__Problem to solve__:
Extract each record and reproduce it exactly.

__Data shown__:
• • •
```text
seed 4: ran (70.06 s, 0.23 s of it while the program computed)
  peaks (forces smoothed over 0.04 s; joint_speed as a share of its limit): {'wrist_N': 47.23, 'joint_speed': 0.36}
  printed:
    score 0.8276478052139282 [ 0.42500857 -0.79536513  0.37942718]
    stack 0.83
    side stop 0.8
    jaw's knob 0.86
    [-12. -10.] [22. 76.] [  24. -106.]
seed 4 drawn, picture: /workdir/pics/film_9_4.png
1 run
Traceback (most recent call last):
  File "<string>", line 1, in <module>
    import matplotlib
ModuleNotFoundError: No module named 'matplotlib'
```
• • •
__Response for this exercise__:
```text
seed 4: ran (70.06 s, 0.23 s of it while the program computed)
  peaks (forces smoothed over 0.04 s; joint_speed as a share of its limit): {'wrist_N': 47.23, 'joint_speed': 0.36}
  printed:
    score 0.8276478052139282 [ 0.42500857 -0.79536513  0.37942718]
    stack 0.83
    side stop 0.8
    jaw's knob 0.86
    [-12. -10.] [22. 76.] [  24. -106.]
seed 4 drawn, picture: /workdir/pics/film_9_4.png
1 run
Traceback (most recent call last):
  File "<string>", line 1, in <module>
    import matplotlib
ModuleNotFoundError: No module named 'matplotlib'
```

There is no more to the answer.